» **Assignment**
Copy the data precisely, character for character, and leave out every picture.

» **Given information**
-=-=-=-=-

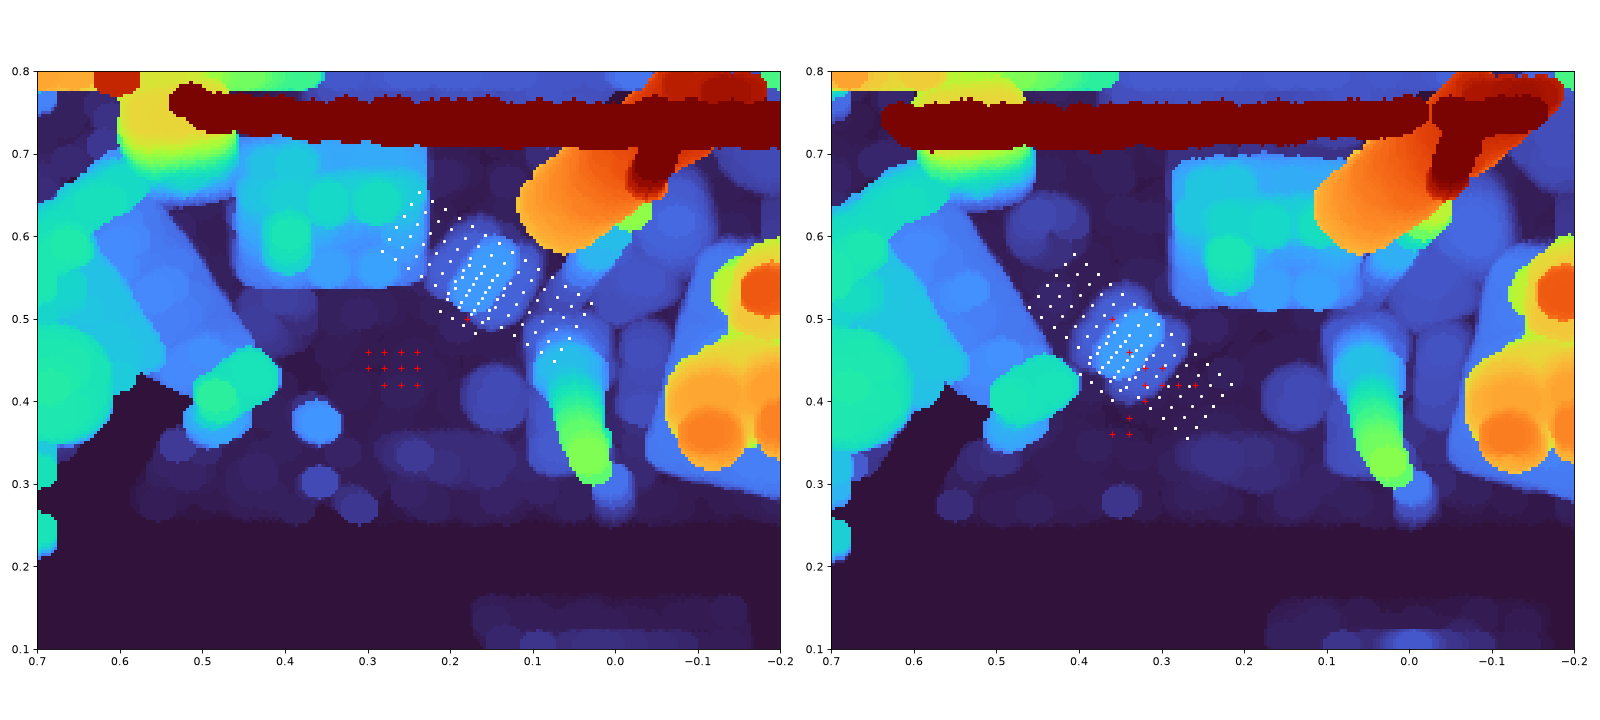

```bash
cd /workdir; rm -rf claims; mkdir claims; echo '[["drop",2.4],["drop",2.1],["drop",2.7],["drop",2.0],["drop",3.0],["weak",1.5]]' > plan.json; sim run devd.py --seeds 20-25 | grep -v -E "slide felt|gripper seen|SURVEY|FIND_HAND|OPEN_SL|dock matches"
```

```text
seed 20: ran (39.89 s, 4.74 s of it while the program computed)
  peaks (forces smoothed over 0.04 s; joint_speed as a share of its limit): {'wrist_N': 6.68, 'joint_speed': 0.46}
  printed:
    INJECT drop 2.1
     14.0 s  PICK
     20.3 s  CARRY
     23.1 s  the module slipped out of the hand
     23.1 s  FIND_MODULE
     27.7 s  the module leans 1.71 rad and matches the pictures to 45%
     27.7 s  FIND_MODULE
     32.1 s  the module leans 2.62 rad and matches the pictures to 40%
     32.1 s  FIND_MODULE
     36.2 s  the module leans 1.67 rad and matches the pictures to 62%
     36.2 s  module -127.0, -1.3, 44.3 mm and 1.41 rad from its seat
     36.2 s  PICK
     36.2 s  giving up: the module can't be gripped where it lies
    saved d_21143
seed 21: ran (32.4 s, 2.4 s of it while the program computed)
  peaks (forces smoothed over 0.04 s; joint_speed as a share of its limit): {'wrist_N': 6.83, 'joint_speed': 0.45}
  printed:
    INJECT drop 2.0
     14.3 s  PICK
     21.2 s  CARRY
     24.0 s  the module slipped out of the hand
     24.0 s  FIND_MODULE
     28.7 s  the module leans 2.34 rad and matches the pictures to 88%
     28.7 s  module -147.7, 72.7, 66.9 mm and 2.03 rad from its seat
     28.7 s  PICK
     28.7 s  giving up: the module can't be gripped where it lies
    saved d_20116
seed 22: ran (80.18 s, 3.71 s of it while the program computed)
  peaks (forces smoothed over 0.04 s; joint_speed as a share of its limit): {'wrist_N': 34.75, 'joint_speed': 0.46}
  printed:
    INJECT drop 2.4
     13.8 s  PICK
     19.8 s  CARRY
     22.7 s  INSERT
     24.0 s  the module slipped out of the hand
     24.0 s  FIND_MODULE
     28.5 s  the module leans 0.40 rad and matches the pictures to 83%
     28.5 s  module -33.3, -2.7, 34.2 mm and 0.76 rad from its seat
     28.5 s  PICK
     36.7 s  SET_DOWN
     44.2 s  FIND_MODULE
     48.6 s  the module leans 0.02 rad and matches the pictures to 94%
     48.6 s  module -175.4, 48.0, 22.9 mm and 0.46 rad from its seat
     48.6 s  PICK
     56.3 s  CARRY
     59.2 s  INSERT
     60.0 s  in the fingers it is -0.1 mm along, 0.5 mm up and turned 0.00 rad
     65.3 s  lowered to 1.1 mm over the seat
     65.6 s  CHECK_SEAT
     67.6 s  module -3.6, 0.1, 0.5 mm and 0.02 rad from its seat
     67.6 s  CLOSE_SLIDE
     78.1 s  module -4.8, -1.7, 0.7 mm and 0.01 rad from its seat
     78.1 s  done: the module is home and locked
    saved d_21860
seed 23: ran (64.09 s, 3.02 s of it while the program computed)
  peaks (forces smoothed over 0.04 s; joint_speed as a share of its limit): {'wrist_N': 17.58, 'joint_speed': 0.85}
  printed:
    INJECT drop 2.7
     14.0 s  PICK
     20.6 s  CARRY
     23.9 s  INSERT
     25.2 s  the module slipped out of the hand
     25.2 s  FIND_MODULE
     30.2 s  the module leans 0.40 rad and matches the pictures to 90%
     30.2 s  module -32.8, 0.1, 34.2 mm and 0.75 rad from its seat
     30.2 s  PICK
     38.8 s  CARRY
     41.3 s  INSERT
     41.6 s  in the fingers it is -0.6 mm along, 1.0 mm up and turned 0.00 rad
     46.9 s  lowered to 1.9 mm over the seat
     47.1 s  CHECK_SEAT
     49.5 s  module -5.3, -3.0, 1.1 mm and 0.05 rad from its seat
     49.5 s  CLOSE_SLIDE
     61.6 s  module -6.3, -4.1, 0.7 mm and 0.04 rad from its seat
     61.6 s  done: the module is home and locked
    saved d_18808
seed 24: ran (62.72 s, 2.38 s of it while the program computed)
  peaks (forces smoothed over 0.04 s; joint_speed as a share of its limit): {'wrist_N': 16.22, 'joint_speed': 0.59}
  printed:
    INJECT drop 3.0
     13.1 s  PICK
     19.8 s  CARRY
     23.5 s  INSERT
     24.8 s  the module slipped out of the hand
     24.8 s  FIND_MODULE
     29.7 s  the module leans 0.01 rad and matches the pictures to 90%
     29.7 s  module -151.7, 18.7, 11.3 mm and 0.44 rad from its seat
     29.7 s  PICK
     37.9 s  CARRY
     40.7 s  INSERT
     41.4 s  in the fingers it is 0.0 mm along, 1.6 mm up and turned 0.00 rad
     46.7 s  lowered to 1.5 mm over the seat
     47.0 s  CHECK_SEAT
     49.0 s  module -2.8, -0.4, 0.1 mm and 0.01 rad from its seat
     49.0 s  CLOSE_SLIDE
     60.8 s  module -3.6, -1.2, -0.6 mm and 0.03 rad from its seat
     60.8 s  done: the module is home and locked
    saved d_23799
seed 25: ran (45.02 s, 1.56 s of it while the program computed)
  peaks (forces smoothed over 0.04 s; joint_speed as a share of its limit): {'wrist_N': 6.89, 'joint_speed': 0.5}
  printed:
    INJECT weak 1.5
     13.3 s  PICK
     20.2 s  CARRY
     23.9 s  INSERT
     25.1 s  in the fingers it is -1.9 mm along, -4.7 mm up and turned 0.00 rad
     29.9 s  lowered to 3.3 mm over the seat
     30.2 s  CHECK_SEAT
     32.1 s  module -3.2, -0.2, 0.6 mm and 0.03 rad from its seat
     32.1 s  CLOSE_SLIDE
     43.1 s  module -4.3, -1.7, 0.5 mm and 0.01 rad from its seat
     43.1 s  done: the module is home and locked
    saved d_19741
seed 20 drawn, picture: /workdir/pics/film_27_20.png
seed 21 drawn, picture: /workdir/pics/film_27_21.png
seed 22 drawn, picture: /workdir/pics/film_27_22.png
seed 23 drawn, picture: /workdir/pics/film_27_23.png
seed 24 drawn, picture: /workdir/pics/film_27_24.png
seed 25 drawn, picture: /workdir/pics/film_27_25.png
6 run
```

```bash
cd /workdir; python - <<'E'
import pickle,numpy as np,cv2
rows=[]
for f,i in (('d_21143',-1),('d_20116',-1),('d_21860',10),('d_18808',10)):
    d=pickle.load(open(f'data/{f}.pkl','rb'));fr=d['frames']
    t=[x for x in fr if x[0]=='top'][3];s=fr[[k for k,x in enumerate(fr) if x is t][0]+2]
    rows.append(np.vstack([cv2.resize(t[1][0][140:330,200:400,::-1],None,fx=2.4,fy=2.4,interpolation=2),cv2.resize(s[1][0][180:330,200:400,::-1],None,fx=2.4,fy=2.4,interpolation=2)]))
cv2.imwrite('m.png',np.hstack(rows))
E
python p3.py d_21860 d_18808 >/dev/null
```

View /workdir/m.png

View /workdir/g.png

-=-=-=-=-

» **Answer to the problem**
```bash
cd /workdir; rm -rf claims; mkdir claims; echo '[["drop",2.4],["drop",2.1],["drop",2.7],["drop",2.0],["drop",3.0],["weak",1.5]]' > plan.json; sim run devd.py --seeds 20-25 | grep -v -E "slide felt|gripper seen|SURVEY|FIND_HAND|OPEN_SL|dock matches"
```

```text
seed 20: ran (39.89 s, 4.74 s of it while the program computed)
  peaks (forces smoothed over 0.04 s; joint_speed as a share of its limit): {'wrist_N': 6.68, 'joint_speed': 0.46}
  printed:
    INJECT drop 2.1
     14.0 s  PICK
     20.3 s  CARRY
     23.1 s  the module slipped out of the hand
     23.1 s  FIND_MODULE
     27.7 s  the module leans 1.71 rad and matches the pictures to 45%
     27.7 s  FIND_MODULE
     32.1 s  the module leans 2.62 rad and matches the pictures to 40%
     32.1 s  FIND_MODULE
     36.2 s  the module leans 1.67 rad and matches the pictures to 62%
     36.2 s  module -127.0, -1.3, 44.3 mm and 1.41 rad from its seat
     36.2 s  PICK
     36.2 s  giving up: the module can't be gripped where it lies
    saved d_21143
seed 21: ran (32.4 s, 2.4 s of it while the program computed)
  peaks (forces smoothed over 0.04 s; joint_speed as a share of its limit): {'wrist_N': 6.83, 'joint_speed': 0.45}
  printed:
    INJECT drop 2.0
     14.3 s  PICK
     21.2 s  CARRY
     24.0 s  the module slipped out of the hand
     24.0 s  FIND_MODULE
     28.7 s  the module leans 2.34 rad and matches the pictures to 88%
     28.7 s  module -147.7, 72.7, 66.9 mm and 2.03 rad from its seat
     28.7 s  PICK
     28.7 s  giving up: the module can't be gripped where it lies
    saved d_20116
seed 22: ran (80.18 s, 3.71 s of it while the program computed)
  peaks (forces smoothed over 0.04 s; joint_speed as a share of its limit): {'wrist_N': 34.75, 'joint_speed': 0.46}
  printed:
    INJECT drop 2.4
     13.8 s  PICK
     19.8 s  CARRY
     22.7 s  INSERT
     24.0 s  the module slipped out of the hand
     24.0 s  FIND_MODULE
     28.5 s  the module leans 0.40 rad and matches the pictures to 83%
     28.5 s  module -33.3, -2.7, 34.2 mm and 0.76 rad from its seat
     28.5 s  PICK
     36.7 s  SET_DOWN
     44.2 s  FIND_MODULE
     48.6 s  the module leans 0.02 rad and matches the pictures to 94%
     48.6 s  module -175.4, 48.0, 22.9 mm and 0.46 rad from its seat
     48.6 s  PICK
     56.3 s  CARRY
     59.2 s  INSERT
     60.0 s  in the fingers it is -0.1 mm along, 0.5 mm up and turned 0.00 rad
     65.3 s  lowered to 1.1 mm over the seat
     65.6 s  CHECK_SEAT
     67.6 s  module -3.6, 0.1, 0.5 mm and 0.02 rad from its seat
     67.6 s  CLOSE_SLIDE
     78.1 s  module -4.8, -1.7, 0.7 mm and 0.01 rad from its seat
     78.1 s  done: the module is home and locked
    saved d_21860
seed 23: ran (64.09 s, 3.02 s of it while the program computed)
  peaks (forces smoothed over 0.04 s; joint_speed as a share of its limit): {'wrist_N': 17.58, 'joint_speed': 0.85}
  printed:
    INJECT drop 2.7
     14.0 s  PICK
     20.6 s  CARRY
     23.9 s  INSERT
     25.2 s  the module slipped out of the hand
     25.2 s  FIND_MODULE
     30.2 s  the module leans 0.40 rad and matches the pictures to 90%
     30.2 s  module -32.8, 0.1, 34.2 mm and 0.75 rad from its seat
     30.2 s  PICK
     38.8 s  CARRY
     41.3 s  INSERT
     41.6 s  in the fingers it is -0.6 mm along, 1.0 mm up and turned 0.00 rad
     46.9 s  lowered to 1.9 mm over the seat
     47.1 s  CHECK_SEAT
     49.5 s  module -5.3, -3.0, 1.1 mm and 0.05 rad from its seat
     49.5 s  CLOSE_SLIDE
     61.6 s  module -6.3, -4.1, 0.7 mm and 0.04 rad from its seat
     61.6 s  done: the module is home and locked
    saved d_18808
seed 24: ran (62.72 s, 2.38 s of it while the program computed)
  peaks (forces smoothed over 0.04 s; joint_speed as a share of its limit): {'wrist_N': 16.22, 'joint_speed': 0.59}
  printed:
    INJECT drop 3.0
     13.1 s  PICK
     19.8 s  CARRY
     23.5 s  INSERT
     24.8 s  the module slipped out of the hand
     24.8 s  FIND_MODULE
     29.7 s  the module leans 0.01 rad and matches the pictures to 90%
     29.7 s  module -151.7, 18.7, 11.3 mm and 0.44 rad from its seat
     29.7 s  PICK
     37.9 s  CARRY
     40.7 s  INSERT
     41.4 s  in the fingers it is 0.0 mm along, 1.6 mm up and turned 0.00 rad
     46.7 s  lowered to 1.5 mm over the seat
     47.0 s  CHECK_SEAT
     49.0 s  module -2.8, -0.4, 0.1 mm and 0.01 rad from its seat
     49.0 s  CLOSE_SLIDE
     60.8 s  module -3.6, -1.2, -0.6 mm and 0.03 rad from its seat
     60.8 s  done: the module is home and locked
    saved d_23799
seed 25: ran (45.02 s, 1.56 s of it while the program computed)
  peaks (forces smoothed over 0.04 s; joint_speed as a share of its limit): {'wrist_N': 6.89, 'joint_speed': 0.5}
  printed:
    INJECT weak 1.5
     13.3 s  PICK
     20.2 s  CARRY
     23.9 s  INSERT
     25.1 s  in the fingers it is -1.9 mm along, -4.7 mm up and turned 0.00 rad
     29.9 s  lowered to 3.3 mm over the seat
     30.2 s  CHECK_SEAT
     32.1 s  module -3.2, -0.2, 0.6 mm and 0.03 rad from its seat
     32.1 s  CLOSE_SLIDE
     43.1 s  module -4.3, -1.7, 0.5 mm and 0.01 rad from its seat
     43.1 s  done: the module is home and locked
    saved d_19741
seed 20 drawn, picture: /workdir/pics/film_27_20.png
seed 21 drawn, picture: /workdir/pics/film_27_21.png
seed 22 drawn, picture: /workdir/pics/film_27_22.png
seed 23 drawn, picture: /workdir/pics/film_27_23.png
seed 24 drawn, picture: /workdir/pics/film_27_24.png
seed 25 drawn, picture: /workdir/pics/film_27_25.png
6 run
```

```bash
cd /workdir; python - <<'E'
import pickle,numpy as np,cv2
rows=[]
for f,i in (('d_21143',-1),('d_20116',-1),('d_21860',10),('d_18808',10)):
    d=pickle.load(open(f'data/{f}.pkl','rb'));fr=d['frames']
    t=[x for x in fr if x[0]=='top'][3];s=fr[[k for k,x in enumerate(fr) if x is t][0]+2]
    rows.append(np.vstack([cv2.resize(t[1][0][140:330,200:400,::-1],None,fx=2.4,fy=2.4,interpolation=2),cv2.resize(s[1][0][180:330,200:400,::-1],None,fx=2.4,fy=2.4,interpolation=2)]))
cv2.imwrite('m.png',np.hstack(rows))
E
python p3.py d_21860 d_18808 >/dev/null
```

View /workdir/m.png

View /workdir/g.png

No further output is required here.